Катание длилось полчаса. Точнее, не катание, а сеанс выездки - Жукову доставляло удовольствие смирить нового, своенравного коня. Поднимая гнедого жеребца в галоп, он вспоминал себя в далеком 1915-м - тогда его школили и муштровали в 5-м запасном кавалерийском полку, в Харькове. Что у него было тогда впереди?.. В лучшем случае - офицерский чин, да и то небольшой, выше ротмистра никогда бы ему не пробиться… Служба в захолустном драгунском полку в провинции. Кто же знал, что считанные годы остаются до революции?.. И настанет такое время, когда такие, как он, Жуков, будут пользоваться особым почетом? Когда надо будет выполнять приказы любой ценой, давать результат, не оглядываясь по сторонам и не слушая вопли растоптанных. Он вспомнил, как фотографировали его в январе 1941-го, после назначения начальником Генерального штаба. Фотограф, неизвестно из каких соображений, наложил такую ретушь на брови, так их вздернул и изогнул, что выражение лица Жукова стало просто-таки свирепым. Вольно или невольно, но в этом снимке, в этих изломанных в приступе дикого гнева бровях, и проявилась суть его души. Он любил эту официальную фотографию. Воля, Власть, Война - три божества, которым Жуков давно уже отдал свою душу, отразились на той фотокарточке, как ни на какой другой…

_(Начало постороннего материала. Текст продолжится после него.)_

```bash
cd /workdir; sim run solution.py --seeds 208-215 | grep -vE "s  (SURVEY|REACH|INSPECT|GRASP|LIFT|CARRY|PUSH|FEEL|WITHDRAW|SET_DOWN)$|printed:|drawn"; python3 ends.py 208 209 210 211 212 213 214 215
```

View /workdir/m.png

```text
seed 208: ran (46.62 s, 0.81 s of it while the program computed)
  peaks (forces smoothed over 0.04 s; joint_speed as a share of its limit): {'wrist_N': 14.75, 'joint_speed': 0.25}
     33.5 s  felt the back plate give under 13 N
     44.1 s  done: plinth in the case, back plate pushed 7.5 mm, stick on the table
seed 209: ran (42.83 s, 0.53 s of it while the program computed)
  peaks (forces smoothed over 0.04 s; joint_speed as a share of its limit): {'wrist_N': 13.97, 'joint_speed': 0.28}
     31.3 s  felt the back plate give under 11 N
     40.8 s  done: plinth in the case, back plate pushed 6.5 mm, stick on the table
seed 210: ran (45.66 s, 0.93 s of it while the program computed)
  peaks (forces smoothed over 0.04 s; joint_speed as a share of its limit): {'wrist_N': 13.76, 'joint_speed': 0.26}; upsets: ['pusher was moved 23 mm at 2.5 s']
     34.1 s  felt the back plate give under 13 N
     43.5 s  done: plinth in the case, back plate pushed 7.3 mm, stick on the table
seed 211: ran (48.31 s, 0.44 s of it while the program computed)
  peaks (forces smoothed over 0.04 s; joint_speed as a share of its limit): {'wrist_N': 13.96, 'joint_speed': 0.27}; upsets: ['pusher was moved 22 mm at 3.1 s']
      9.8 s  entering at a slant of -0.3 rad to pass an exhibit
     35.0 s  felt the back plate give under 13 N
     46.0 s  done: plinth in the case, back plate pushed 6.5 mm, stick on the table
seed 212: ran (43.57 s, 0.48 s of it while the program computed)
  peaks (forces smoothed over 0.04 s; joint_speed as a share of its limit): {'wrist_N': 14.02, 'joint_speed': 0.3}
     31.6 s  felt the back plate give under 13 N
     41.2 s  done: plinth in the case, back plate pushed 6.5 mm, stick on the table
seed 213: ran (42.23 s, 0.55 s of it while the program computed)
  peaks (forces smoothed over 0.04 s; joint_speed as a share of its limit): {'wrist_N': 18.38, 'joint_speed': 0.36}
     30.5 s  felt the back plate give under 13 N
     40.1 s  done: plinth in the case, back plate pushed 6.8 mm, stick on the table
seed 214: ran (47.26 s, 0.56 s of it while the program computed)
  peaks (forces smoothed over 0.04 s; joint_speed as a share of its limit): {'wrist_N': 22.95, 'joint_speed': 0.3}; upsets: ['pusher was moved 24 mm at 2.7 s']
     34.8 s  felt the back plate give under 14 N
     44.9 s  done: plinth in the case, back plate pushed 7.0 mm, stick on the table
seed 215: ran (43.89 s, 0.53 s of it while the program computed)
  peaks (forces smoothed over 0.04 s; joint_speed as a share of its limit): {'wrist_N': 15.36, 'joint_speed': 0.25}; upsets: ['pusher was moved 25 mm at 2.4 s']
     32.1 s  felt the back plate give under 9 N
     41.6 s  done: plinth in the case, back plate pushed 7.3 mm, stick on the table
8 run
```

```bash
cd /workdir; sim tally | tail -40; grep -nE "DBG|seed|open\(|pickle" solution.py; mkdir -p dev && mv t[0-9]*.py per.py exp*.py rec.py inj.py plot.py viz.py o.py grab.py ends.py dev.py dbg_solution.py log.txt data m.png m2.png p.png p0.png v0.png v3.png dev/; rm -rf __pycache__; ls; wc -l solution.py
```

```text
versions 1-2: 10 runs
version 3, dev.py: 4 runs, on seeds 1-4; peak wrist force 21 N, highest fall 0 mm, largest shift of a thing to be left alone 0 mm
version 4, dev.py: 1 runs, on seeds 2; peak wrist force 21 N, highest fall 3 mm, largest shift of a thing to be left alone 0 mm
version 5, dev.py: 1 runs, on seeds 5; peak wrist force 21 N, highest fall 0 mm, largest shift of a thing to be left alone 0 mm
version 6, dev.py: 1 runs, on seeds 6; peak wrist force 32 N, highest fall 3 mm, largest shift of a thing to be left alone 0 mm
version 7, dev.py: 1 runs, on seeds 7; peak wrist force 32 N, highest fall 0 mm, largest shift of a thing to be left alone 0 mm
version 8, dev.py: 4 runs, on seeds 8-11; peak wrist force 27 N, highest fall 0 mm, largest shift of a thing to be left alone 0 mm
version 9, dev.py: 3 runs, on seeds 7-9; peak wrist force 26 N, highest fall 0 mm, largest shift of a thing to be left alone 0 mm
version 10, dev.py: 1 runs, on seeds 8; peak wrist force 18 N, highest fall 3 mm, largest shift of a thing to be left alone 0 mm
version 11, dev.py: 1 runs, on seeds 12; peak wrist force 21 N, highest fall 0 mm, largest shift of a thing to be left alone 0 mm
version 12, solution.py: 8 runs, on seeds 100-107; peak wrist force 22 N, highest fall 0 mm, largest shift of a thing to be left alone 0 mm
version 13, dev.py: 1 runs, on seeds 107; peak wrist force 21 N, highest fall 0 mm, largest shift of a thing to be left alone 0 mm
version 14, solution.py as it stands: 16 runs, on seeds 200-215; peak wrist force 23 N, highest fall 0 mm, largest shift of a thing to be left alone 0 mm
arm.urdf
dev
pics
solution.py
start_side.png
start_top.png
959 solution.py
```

Жуков скосил глаза на охранника, который скакал за ним на некотором расстоянии. Кавалерист, мать его… И не охранник это никакой на самом деле, а стукач, соглядатай. Его дело - докладывать, как ведет себя Маршал Победы во время конной прогулки. Может быть, он уезжает по утрам в степь и там начинает распевать матерные частушки про членов Политбюро ЦК ВКП(б);Может, тайно едет к заутрене в деревенский храм. Может, вступает в контакт с представителем разведки все равно какой страны. Да и вообще, граница рядом, еще рванет куда-нибудь в Румынию… Румыния его, конечно же, выдаст, но все равно неприятно.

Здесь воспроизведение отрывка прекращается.